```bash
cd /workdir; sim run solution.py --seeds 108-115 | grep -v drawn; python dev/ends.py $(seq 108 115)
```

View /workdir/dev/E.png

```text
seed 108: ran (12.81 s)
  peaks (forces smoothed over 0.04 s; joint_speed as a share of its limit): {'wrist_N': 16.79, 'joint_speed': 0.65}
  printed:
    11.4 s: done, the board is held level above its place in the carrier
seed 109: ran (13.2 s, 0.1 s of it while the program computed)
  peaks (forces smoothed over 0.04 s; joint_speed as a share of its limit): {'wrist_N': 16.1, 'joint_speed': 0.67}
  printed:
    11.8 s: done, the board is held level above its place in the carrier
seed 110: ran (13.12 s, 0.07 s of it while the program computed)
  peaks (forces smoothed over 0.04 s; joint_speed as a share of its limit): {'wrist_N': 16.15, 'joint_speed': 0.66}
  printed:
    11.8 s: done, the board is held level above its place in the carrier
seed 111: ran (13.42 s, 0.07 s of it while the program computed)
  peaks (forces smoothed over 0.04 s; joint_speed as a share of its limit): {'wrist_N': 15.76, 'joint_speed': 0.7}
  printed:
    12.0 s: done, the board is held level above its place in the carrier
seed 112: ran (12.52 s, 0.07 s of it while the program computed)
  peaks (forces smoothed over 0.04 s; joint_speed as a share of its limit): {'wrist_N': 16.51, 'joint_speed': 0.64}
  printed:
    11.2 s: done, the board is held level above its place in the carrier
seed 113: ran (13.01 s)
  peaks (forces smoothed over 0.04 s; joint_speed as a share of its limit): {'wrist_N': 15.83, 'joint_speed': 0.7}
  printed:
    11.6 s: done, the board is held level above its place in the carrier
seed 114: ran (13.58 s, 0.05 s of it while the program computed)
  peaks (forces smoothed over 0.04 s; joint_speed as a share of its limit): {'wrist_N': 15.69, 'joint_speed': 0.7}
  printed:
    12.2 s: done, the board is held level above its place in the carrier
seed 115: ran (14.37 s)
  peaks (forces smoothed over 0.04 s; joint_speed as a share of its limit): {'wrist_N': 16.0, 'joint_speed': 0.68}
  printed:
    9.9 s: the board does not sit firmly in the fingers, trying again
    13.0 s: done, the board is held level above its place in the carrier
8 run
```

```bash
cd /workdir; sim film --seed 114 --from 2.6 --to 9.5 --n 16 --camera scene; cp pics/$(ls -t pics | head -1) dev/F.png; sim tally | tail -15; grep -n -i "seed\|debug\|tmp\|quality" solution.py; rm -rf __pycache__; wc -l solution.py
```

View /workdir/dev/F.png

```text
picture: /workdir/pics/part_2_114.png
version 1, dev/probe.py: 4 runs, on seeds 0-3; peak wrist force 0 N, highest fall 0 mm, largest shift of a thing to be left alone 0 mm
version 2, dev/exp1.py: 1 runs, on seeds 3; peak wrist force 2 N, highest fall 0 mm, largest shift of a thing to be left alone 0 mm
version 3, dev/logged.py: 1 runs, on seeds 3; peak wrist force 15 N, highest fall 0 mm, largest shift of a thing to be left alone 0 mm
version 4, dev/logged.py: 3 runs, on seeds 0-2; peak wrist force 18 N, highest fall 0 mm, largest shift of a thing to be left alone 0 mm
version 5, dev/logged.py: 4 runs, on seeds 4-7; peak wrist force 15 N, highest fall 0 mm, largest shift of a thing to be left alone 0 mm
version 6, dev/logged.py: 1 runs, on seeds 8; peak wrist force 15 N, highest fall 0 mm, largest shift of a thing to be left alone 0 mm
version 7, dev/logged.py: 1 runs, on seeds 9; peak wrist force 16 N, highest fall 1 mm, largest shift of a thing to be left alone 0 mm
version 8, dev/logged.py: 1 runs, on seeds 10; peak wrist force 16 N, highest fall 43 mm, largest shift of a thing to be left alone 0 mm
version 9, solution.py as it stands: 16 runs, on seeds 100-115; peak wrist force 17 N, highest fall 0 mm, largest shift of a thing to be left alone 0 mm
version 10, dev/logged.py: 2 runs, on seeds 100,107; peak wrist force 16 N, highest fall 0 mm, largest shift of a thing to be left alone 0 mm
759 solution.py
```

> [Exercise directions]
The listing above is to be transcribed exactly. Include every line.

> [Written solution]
```bash
cd /workdir; sim run solution.py --seeds 108-115 | grep -v drawn; python dev/ends.py $(seq 108 115)
```

View /workdir/dev/E.png

```text
seed 108: ran (12.81 s)
  peaks (forces smoothed over 0.04 s; joint_speed as a share of its limit): {'wrist_N': 16.79, 'joint_speed': 0.65}
  printed:
    11.4 s: done, the board is held level above its place in the carrier
seed 109: ran (13.2 s, 0.1 s of it while the program computed)
  peaks (forces smoothed over 0.04 s; joint_speed as a share of its limit): {'wrist_N': 16.1, 'joint_speed': 0.67}
  printed:
    11.8 s: done, the board is held level above its place in the carrier
seed 110: ran (13.12 s, 0.07 s of it while the program computed)
  peaks (forces smoothed over 0.04 s; joint_speed as a share of its limit): {'wrist_N': 16.15, 'joint_speed': 0.66}
  printed:
    11.8 s: done, the board is held level above its place in the carrier
seed 111: ran (13.42 s, 0.07 s of it while the program computed)
  peaks (forces smoothed over 0.04 s; joint_speed as a share of its limit): {'wrist_N': 15.76, 'joint_speed': 0.7}
  printed:
    12.0 s: done, the board is held level above its place in the carrier
seed 112: ran (12.52 s, 0.07 s of it while the program computed)
  peaks (forces smoothed over 0.04 s; joint_speed as a share of its limit): {'wrist_N': 16.51, 'joint_speed': 0.64}
  printed:
    11.2 s: done, the board is held level above its place in the carrier
seed 113: ran (13.01 s)
  peaks (forces smoothed over 0.04 s; joint_speed as a share of its limit): {'wrist_N': 15.83, 'joint_speed': 0.7}
  printed:
    11.6 s: done, the board is held level above its place in the carrier
seed 114: ran (13.58 s, 0.05 s of it while the program computed)
  peaks (forces smoothed over 0.04 s; joint_speed as a share of its limit): {'wrist_N': 15.69, 'joint_speed': 0.7}
  printed:
    12.2 s: done, the board is held level above its place in the carrier
seed 115: ran (14.37 s)
  peaks (forces smoothed over 0.04 s; joint_speed as a share of its limit): {'wrist_N': 16.0, 'joint_speed': 0.68}
  printed:
    9.9 s: the board does not sit firmly in the fingers, trying again
    13.0 s: done, the board is held level above its place in the carrier
8 run
```

```bash
cd /workdir; sim film --seed 114 --from 2.6 --to 9.5 --n 16 --camera scene; cp pics/$(ls -t pics | head -1) dev/F.png; sim tally | tail -15; grep -n -i "seed\|debug\|tmp\|quality" solution.py; rm -rf __pycache__; wc -l solution.py
```

View /workdir/dev/F.png

```text
picture: /workdir/pics/part_2_114.png
version 1, dev/probe.py: 4 runs, on seeds 0-3; peak wrist force 0 N, highest fall 0 mm, largest shift of a thing to be left alone 0 mm
version 2, dev/exp1.py: 1 runs, on seeds 3; peak wrist force 2 N, highest fall 0 mm, largest shift of a thing to be left alone 0 mm
version 3, dev/logged.py: 1 runs, on seeds 3; peak wrist force 15 N, highest fall 0 mm, largest shift of a thing to be left alone 0 mm
version 4, dev/logged.py: 3 runs, on seeds 0-2; peak wrist force 18 N, highest fall 0 mm, largest shift of a thing to be left alone 0 mm
version 5, dev/logged.py: 4 runs, on seeds 4-7; peak wrist force 15 N, highest fall 0 mm, largest shift of a thing to be left alone 0 mm
version 6, dev/logged.py: 1 runs, on seeds 8; peak wrist force 15 N, highest fall 0 mm, largest shift of a thing to be left alone 0 mm
version 7, dev/logged.py: 1 runs, on seeds 9; peak wrist force 16 N, highest fall 1 mm, largest shift of a thing to be left alone 0 mm
version 8, dev/logged.py: 1 runs, on seeds 10; peak wrist force 16 N, highest fall 43 mm, largest shift of a thing to be left alone 0 mm
version 9, solution.py as it stands: 16 runs, on seeds 100-115; peak wrist force 17 N, highest fall 0 mm, largest shift of a thing to be left alone 0 mm
version 10, dev/logged.py: 2 runs, on seeds 100,107; peak wrist force 16 N, highest fall 0 mm, largest shift of a thing to be left alone 0 mm
759 solution.py
```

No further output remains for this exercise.